Enis Destan

Personal information
- Date of birth: 15 June 2002 (age 24)
- Place of birth: Konak, İzmir, Turkey
- Height: 1.86 m (6 ft 1 in)
- Position: Forward

Team information
- Current team: Konyaspor

Youth career
- 2017–2020: Altınordu

Senior career*
- Years: Team / Apps / (Gls)
- 2020–2022: Altınordu / 44 / (14)
- 2022–2025: Trabzonspor / 51 / (9)
- 2022–2023: → Warta Poznań (loan) / 21 / (1)
- 2025–2026: Hull City / 18 / (2)
- 2026: → Westerlo (loan) / 3 / (0)
- 2026–: Konyaspor / 0 / (0)

International career^{‡}
- 2021–2024: Turkey U21 / 21 / (6)

= Enis Destan =

Turkish footballer (born 2002)

Enis Destan (born 15 June 2002) is a Turkish professional footballer who plays as a forward for Süper Lig club Konyaspor.

==Club career==
===Altınordu===
Destan came through the youth ranks of Altınordu, where he also began his senior professional career. He made his professional debut in his team's last fixture of 2019–20 TFF First League when he came on as a late substitute in a 1–1 draw against Menemenspor.

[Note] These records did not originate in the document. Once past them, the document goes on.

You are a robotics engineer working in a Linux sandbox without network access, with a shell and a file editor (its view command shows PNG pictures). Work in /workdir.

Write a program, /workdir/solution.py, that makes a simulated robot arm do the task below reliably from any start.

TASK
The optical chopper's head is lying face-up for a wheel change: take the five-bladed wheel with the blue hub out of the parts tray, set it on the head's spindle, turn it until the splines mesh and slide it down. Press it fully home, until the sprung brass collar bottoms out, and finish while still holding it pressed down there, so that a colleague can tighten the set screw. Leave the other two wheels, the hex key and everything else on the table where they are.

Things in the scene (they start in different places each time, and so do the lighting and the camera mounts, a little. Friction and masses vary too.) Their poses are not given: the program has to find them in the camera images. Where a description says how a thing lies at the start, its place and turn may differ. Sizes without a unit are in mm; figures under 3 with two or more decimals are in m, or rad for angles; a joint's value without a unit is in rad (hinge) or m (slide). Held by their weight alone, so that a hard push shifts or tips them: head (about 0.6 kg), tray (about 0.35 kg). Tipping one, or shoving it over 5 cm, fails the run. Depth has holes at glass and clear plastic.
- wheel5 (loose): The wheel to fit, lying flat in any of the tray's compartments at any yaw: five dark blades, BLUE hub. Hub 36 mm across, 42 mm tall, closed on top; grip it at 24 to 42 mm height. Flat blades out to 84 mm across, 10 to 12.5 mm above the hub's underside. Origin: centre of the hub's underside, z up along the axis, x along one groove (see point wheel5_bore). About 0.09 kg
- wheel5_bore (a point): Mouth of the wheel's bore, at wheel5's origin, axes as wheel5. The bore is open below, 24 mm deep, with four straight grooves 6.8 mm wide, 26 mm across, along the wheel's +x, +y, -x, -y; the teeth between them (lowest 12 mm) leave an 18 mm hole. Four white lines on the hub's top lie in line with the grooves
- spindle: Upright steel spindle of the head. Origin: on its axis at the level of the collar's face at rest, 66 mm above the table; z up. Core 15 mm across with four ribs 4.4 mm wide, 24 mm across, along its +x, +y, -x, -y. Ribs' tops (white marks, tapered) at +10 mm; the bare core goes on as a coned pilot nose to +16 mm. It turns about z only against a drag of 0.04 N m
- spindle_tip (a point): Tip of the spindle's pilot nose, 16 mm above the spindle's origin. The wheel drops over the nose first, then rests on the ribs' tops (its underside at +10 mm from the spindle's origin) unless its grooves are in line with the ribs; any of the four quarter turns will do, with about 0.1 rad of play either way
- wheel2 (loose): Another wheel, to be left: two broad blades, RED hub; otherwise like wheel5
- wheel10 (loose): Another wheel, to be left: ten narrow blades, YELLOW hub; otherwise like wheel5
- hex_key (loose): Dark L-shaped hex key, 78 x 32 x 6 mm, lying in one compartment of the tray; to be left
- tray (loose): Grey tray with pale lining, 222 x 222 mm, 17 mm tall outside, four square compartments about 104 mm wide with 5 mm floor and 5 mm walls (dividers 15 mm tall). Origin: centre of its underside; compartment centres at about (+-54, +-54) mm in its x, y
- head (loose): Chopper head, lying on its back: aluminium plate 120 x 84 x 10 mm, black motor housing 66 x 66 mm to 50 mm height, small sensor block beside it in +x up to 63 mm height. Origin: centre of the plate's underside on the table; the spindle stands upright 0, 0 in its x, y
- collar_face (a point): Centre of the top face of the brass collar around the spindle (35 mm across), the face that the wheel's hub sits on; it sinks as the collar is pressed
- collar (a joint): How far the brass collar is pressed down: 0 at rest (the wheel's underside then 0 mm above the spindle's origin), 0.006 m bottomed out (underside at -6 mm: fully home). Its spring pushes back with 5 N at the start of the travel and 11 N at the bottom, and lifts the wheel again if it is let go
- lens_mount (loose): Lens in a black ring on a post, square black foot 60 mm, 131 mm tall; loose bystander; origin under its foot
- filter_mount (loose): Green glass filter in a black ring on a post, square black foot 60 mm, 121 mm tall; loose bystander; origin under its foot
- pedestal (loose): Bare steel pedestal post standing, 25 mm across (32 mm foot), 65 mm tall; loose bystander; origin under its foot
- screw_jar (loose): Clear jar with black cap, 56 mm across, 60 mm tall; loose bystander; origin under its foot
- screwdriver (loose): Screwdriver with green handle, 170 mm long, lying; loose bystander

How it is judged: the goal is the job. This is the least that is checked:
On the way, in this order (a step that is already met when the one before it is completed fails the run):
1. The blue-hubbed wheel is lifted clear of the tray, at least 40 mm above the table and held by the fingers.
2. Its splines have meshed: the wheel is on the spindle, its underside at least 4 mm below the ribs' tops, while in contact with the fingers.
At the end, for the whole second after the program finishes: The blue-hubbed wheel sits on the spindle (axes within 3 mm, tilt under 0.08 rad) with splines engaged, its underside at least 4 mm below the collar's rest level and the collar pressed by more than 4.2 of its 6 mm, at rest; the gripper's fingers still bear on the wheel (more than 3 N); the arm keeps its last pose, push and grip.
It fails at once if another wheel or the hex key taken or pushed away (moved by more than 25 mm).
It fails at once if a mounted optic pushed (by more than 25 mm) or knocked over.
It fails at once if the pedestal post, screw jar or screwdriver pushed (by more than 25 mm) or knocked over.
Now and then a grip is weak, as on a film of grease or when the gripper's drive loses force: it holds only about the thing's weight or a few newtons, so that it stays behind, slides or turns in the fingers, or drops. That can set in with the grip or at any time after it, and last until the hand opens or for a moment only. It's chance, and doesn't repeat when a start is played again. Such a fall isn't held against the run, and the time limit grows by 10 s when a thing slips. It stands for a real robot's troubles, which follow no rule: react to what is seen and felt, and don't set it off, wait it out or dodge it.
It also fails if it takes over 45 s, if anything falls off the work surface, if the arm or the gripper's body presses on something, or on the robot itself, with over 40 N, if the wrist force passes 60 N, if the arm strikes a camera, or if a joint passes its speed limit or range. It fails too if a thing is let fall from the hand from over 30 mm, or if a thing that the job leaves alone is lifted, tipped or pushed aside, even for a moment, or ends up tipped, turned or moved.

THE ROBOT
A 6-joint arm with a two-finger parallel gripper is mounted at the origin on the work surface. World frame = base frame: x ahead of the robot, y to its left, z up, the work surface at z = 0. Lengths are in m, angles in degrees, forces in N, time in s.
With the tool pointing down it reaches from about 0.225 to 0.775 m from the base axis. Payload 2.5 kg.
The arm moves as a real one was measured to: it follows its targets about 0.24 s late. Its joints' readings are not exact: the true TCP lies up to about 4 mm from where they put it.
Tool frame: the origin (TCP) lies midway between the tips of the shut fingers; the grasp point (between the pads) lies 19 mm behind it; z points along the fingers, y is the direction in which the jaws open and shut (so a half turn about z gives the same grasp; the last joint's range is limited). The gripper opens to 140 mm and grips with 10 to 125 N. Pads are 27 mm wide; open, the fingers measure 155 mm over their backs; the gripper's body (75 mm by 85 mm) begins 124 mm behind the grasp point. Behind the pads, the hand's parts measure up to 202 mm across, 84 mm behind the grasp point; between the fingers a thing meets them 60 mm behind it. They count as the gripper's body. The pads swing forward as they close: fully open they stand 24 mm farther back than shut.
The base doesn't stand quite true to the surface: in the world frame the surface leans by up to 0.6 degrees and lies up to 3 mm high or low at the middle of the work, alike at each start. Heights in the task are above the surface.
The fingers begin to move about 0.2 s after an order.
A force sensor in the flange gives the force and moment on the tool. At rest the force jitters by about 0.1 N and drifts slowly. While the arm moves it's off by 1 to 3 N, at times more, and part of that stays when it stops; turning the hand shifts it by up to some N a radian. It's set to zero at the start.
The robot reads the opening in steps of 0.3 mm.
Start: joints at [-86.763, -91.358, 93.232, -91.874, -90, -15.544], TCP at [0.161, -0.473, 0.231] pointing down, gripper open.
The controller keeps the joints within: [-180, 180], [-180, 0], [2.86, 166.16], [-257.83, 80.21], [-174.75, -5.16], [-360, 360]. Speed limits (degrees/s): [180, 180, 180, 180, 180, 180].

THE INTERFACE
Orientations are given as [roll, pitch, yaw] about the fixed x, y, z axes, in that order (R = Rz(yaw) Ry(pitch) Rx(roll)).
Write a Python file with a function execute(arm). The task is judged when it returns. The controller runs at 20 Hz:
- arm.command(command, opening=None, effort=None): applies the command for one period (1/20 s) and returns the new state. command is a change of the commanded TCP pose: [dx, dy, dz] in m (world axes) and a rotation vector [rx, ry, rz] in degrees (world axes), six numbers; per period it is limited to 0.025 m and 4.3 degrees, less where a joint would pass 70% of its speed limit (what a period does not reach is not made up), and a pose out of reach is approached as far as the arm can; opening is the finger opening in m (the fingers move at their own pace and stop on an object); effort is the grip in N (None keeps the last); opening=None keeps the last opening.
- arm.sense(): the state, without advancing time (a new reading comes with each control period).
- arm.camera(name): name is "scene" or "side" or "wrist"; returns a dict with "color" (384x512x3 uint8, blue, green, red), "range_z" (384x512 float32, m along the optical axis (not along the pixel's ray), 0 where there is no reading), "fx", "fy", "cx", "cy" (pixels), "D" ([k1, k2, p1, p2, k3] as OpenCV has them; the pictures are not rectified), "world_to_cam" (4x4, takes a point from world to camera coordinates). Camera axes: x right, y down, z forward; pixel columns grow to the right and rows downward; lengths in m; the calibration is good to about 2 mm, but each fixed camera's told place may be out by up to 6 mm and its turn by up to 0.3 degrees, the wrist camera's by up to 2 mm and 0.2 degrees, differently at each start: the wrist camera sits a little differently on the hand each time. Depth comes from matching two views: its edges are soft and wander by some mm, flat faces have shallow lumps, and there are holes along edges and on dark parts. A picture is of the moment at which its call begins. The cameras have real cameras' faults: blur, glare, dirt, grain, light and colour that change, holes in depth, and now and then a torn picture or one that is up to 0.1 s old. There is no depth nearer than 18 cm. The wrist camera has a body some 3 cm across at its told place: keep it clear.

In the next season, he scored 12 goals in 26 matches in the league and helped his team reach the play-off final for promotion to Süper Lig, where Altınordu lost 1–0 against local rivals Altay.

===Trabzonspor===
On 24 January 2022, he signed a four-and-a-half-year deal with Süper Lig side Trabzonspor.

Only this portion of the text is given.